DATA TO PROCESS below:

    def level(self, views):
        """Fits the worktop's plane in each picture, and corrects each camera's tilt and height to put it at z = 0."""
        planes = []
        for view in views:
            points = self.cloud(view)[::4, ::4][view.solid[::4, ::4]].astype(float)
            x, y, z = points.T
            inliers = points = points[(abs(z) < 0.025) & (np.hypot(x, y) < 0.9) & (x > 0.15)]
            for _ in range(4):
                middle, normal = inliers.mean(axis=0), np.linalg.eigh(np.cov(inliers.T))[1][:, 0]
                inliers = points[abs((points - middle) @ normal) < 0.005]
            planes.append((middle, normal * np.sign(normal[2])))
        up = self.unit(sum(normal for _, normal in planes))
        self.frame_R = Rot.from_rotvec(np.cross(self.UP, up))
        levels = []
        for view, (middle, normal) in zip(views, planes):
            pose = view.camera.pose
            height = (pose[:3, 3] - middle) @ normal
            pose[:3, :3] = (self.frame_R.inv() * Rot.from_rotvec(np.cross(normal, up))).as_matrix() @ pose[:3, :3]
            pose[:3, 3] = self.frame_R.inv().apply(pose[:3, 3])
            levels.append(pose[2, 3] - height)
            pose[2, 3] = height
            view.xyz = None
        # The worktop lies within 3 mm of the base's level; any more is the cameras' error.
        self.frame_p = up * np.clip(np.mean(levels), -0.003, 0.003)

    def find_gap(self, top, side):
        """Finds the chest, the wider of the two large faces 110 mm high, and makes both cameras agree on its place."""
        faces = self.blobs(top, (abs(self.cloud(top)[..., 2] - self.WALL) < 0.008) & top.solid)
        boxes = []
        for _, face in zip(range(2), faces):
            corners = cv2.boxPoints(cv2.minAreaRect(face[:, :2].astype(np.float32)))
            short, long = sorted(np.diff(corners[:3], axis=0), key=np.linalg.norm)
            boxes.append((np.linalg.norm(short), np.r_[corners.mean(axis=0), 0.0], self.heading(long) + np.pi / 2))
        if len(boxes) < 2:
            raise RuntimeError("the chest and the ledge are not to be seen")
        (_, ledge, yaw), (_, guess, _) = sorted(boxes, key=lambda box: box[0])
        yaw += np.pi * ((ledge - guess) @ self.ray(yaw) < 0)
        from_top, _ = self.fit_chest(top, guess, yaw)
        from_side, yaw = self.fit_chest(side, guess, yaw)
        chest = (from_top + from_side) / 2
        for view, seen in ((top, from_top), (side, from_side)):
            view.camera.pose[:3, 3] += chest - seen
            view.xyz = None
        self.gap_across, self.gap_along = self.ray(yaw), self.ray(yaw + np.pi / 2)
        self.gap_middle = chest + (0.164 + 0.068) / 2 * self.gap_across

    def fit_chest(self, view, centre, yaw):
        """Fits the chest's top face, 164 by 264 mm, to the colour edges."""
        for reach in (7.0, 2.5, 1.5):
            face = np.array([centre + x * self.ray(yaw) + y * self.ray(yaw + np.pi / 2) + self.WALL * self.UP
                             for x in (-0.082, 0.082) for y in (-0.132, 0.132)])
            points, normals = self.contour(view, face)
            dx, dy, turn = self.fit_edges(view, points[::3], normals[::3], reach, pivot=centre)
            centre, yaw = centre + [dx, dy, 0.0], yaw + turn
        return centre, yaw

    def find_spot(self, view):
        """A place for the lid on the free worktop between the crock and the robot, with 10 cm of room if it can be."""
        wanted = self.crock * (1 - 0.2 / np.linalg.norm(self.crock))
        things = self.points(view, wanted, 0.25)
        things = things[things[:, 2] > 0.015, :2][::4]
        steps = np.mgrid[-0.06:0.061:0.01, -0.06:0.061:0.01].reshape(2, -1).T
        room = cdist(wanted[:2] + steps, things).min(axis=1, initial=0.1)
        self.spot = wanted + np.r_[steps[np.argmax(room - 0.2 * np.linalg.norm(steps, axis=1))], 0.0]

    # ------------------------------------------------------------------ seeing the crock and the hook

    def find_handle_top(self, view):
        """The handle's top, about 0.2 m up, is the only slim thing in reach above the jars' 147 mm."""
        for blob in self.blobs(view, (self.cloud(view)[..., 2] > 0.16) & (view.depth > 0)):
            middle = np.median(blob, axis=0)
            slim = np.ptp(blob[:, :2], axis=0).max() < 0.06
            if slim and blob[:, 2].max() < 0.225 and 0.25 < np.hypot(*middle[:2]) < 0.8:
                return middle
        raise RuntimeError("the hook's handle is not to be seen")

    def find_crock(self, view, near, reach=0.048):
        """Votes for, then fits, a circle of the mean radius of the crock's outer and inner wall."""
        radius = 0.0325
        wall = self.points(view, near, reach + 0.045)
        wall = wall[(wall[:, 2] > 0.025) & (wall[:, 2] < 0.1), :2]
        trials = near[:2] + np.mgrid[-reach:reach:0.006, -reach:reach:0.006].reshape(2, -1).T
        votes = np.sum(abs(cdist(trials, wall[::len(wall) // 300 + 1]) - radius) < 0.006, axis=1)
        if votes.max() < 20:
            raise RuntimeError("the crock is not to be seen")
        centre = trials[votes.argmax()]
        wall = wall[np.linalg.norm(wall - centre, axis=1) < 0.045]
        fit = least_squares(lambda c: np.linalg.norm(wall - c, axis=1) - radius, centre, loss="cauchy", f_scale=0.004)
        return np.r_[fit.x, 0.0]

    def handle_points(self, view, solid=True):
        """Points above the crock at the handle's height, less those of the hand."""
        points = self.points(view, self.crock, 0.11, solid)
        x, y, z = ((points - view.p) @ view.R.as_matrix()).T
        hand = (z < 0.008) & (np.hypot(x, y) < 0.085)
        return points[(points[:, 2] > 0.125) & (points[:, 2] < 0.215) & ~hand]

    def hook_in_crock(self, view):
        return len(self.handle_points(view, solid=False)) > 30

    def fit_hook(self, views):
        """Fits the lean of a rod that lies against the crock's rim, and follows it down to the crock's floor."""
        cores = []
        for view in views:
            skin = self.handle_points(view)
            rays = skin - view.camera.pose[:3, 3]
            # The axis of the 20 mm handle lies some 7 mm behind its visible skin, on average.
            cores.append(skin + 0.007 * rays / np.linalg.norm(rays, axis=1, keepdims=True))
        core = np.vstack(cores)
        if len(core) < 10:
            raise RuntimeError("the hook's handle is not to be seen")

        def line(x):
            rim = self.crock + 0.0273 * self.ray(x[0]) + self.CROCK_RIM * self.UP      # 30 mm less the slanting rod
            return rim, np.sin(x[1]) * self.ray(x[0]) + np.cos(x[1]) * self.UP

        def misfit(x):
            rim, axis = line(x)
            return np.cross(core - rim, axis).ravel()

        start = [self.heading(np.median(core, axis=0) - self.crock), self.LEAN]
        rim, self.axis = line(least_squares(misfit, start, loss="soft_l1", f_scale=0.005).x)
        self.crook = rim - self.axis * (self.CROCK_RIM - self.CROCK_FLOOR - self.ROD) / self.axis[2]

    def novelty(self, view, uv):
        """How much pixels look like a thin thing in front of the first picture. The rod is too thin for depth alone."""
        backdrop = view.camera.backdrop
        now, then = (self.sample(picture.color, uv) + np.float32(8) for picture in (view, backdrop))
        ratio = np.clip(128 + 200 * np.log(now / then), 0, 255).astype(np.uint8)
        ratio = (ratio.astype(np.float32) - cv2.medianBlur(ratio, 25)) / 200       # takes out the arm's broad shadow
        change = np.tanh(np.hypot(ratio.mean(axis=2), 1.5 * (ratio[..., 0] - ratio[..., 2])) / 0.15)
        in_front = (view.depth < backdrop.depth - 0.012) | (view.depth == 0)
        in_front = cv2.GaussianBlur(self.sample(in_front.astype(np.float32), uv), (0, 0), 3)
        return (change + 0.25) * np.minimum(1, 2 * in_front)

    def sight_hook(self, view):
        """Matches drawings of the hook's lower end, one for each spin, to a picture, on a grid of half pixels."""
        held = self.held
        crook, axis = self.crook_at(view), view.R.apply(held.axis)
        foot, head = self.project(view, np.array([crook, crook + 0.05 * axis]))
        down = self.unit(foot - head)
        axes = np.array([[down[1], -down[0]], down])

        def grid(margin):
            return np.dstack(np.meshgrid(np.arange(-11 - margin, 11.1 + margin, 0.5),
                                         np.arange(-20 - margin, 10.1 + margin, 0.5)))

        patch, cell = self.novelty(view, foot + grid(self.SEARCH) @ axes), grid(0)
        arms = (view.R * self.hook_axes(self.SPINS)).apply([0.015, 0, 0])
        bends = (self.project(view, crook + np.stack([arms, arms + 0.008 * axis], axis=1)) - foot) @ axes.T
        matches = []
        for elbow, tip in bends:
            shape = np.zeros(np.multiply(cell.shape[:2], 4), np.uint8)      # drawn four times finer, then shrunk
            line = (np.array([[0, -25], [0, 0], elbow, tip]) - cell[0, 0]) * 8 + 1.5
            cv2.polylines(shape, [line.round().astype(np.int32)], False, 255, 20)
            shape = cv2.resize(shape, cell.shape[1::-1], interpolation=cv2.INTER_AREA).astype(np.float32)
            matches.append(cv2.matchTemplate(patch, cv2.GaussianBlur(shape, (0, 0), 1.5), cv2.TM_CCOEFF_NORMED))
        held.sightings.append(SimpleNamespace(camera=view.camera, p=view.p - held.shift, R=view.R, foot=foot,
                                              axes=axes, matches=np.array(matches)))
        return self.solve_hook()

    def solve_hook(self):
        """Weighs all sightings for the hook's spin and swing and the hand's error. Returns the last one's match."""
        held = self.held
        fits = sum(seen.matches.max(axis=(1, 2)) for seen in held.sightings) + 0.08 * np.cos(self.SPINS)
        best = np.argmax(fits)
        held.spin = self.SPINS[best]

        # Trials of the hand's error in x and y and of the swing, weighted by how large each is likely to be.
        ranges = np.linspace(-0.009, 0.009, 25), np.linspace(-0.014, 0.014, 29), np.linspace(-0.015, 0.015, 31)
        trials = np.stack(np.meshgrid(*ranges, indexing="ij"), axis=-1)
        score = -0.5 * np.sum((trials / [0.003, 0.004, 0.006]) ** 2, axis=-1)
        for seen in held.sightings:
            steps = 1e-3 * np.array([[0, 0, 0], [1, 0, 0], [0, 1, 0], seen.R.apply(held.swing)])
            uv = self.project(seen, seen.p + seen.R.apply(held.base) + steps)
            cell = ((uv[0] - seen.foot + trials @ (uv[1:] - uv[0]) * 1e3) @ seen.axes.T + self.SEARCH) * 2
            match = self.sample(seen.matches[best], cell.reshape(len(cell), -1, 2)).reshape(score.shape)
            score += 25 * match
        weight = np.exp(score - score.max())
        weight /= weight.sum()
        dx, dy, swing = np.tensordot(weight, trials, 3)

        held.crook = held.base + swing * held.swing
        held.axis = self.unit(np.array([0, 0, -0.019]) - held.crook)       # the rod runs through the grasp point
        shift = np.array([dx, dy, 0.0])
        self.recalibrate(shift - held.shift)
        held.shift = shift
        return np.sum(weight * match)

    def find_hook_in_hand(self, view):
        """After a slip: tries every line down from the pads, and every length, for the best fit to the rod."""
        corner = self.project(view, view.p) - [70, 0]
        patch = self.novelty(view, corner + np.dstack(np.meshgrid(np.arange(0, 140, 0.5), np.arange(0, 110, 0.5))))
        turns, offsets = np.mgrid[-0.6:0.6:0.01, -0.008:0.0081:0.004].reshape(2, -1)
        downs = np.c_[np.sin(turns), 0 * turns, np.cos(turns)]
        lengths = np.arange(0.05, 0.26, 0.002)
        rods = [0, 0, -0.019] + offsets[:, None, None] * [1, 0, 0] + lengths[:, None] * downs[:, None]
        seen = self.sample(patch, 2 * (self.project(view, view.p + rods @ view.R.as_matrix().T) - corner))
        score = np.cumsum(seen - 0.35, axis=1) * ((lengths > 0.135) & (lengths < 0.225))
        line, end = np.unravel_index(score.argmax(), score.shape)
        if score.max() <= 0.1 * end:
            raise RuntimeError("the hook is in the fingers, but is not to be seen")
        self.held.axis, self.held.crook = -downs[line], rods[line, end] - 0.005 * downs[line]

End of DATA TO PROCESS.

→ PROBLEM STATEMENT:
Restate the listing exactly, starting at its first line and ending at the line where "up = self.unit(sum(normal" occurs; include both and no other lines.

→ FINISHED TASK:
    def level(self, views):
        """Fits the worktop's plane in each picture, and corrects each camera's tilt and height to put it at z = 0."""
        planes = []
        for view in views:
            points = self.cloud(view)[::4, ::4][view.solid[::4, ::4]].astype(float)
            x, y, z = points.T
            inliers = points = points[(abs(z) < 0.025) & (np.hypot(x, y) < 0.9) & (x > 0.15)]
            for _ in range(4):
                middle, normal = inliers.mean(axis=0), np.linalg.eigh(np.cov(inliers.T))[1][:, 0]
                inliers = points[abs((points - middle) @ normal) < 0.005]
            planes.append((middle, normal * np.sign(normal[2])))
        up = self.unit(sum(normal for _, normal in planes))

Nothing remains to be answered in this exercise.